Counsel submitted that the learned trial judge erred both in law and fact when he held that the retirement and pension rights had now natured as a result of the courts' judgment and were therefore due for payment. Mr. Masembe Kanyerezi cited Chitty on Contracts, volume 2, 26th edition, at page 807, where the learned editor state:

"The mere fact that the employee becomes a member of the end owner and pension scheme for the permanent staff of the employer raises no implied term that the employment cannot be determined on reasonable notice."

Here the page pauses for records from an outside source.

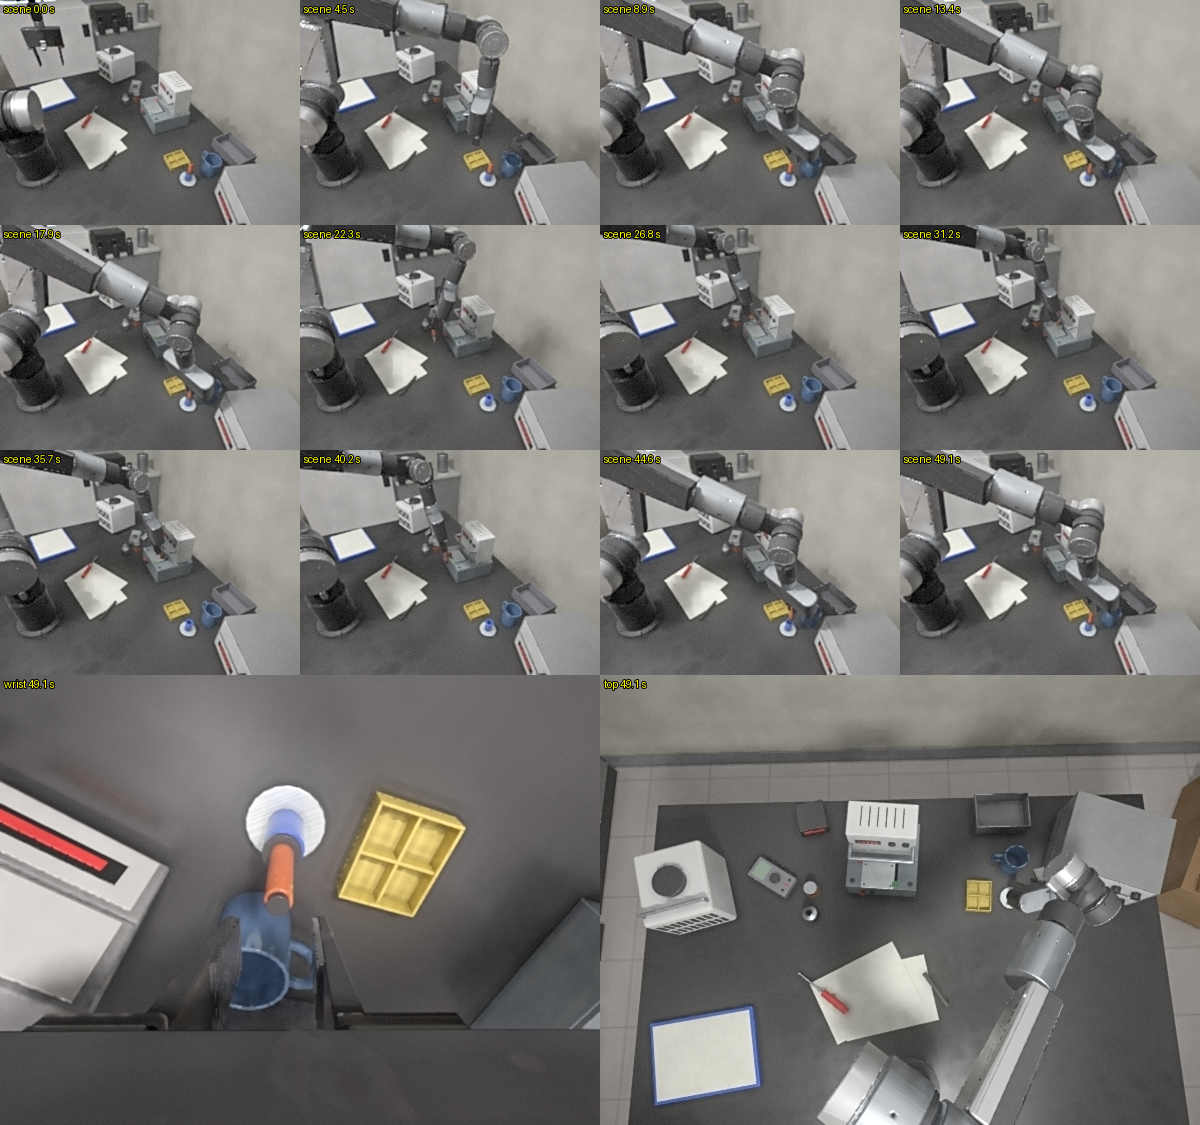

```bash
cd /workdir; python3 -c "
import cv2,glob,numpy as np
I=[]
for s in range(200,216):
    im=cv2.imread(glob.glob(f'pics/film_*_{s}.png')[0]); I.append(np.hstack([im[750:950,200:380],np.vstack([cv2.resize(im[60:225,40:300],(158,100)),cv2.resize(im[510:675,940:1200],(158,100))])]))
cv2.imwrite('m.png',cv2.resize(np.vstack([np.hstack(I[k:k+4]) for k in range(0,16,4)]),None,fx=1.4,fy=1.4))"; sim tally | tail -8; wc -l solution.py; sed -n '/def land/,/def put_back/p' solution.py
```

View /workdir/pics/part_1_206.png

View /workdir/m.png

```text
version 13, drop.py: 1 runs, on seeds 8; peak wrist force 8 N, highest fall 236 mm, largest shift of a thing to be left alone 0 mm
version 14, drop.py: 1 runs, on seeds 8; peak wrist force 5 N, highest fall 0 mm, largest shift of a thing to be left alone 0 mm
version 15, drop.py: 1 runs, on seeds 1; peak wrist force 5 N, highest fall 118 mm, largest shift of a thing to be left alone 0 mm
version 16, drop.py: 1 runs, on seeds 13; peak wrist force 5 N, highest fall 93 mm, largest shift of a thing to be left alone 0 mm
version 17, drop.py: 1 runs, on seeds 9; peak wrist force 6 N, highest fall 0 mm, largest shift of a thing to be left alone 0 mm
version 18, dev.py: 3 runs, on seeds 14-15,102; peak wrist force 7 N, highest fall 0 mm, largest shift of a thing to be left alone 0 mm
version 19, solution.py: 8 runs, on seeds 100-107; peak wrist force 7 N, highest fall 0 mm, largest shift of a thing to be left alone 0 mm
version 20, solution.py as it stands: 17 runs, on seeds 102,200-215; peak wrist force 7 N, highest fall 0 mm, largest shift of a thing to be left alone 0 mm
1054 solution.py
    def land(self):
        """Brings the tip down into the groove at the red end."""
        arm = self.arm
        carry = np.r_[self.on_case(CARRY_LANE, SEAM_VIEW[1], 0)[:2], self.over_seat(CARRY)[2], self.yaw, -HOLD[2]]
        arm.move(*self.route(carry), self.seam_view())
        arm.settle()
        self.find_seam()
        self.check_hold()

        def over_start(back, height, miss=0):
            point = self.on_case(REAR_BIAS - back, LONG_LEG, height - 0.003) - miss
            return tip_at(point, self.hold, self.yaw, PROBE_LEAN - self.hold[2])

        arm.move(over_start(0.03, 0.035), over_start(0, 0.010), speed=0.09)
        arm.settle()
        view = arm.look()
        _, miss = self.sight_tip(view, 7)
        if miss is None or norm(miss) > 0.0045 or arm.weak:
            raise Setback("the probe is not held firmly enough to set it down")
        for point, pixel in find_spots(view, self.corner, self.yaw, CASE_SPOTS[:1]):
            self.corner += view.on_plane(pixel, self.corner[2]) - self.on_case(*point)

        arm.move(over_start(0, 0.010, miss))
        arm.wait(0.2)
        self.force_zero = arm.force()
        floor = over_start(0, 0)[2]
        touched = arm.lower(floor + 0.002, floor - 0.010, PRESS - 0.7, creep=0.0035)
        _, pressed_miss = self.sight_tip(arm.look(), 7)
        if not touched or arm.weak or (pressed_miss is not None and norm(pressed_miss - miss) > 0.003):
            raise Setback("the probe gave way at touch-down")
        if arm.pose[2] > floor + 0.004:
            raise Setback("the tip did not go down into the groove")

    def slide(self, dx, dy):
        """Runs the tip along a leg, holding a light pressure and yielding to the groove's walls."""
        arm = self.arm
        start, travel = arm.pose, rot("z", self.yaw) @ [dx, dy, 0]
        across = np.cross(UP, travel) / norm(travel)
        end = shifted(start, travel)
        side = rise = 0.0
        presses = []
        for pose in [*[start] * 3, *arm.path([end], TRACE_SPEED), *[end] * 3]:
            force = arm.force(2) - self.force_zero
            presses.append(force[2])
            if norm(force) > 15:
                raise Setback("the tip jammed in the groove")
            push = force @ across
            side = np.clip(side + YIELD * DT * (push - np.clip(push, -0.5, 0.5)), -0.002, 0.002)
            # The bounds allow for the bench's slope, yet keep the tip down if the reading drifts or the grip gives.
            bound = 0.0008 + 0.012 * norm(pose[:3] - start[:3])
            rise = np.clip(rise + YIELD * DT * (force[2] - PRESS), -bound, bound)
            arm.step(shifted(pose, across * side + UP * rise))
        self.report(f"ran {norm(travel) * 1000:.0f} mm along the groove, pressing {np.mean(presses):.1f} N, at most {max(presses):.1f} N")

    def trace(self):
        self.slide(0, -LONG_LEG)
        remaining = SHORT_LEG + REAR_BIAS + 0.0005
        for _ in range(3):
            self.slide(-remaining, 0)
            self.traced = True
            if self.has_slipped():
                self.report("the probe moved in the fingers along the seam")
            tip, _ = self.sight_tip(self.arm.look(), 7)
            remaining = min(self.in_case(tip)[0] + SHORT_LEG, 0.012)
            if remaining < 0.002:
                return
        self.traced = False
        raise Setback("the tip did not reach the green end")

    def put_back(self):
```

Counsel also cited Barclays Bank of Uganda Limited Staff Pension Fund Rules as contained in Exhibit D. 12. He submitted that Rule (3) of the Rules applies to the present case. That Rule provides that:

"No pension (other than a deferred pension) shall be granted to any official or messenger dismissed from the service of the Bank"

In response, Mr. Bitangaro contended that if this court finds that the trial judge was correct in holding that the dismissal of the respondent was wrongful and confirms the judgment in the court below, it will follow that respondent was entitled to his pension dues in full. Counsel further submitted that in that event, the court would find that these dues accrued immediately judgment was given. In Mr. Bitangaro's submission, Rule (3) of the Pension Rules did not apply to the respondent. Only the Rules which were contained in Part 13 of the same Rules applied.

I do not agree with the submission by counsel for the respondent that if this court had found that the trial judge was correct in holding that the dismissal of the respondent was wrongful and confirmed the judgment of the learned trial judge that it would follow that the respondent was entitled to his pension dues in full and that such dues would accrue immediately after judgment was given. The Barclays Bank of Uganda Limited Staff Pension Fund Rules provide in Rule (3) that:

"No pension (other than deferred pension) shall be granted to any official or messenger dismissed from the service of the Bank".

The trial judge erred in law and fact in failing to appreciate these provisions.

In my view, only deferred pension rights can be realised and moneys due under them become payable. From the evidence of the respondent which contradicted neither by the evidence non or the submissions on behalf of the appellant, both employer and the respondent contributed to the pension scheme. In my opinion, such contributions together constituted the deferred pension of the respondent at the time of his summary dismissal and, in my judgment, such deferred pension which had already and fully vested in the respondent at the time of his dismissal should be paid to him as of right.

Ground four succeeds in part. For the reasons I have given, and subject to my views on ground four, I would allow this appeal in part. I would set aside the judgment and decree by the High Court save as regards deferred pension. As the appellant has succeeded on three grounds and part of ground four, I would award the appellant 3/4 of the costs both here and in the High Court.

DATED AT MENGO....... 24th................ DAY OF............. February, .1999.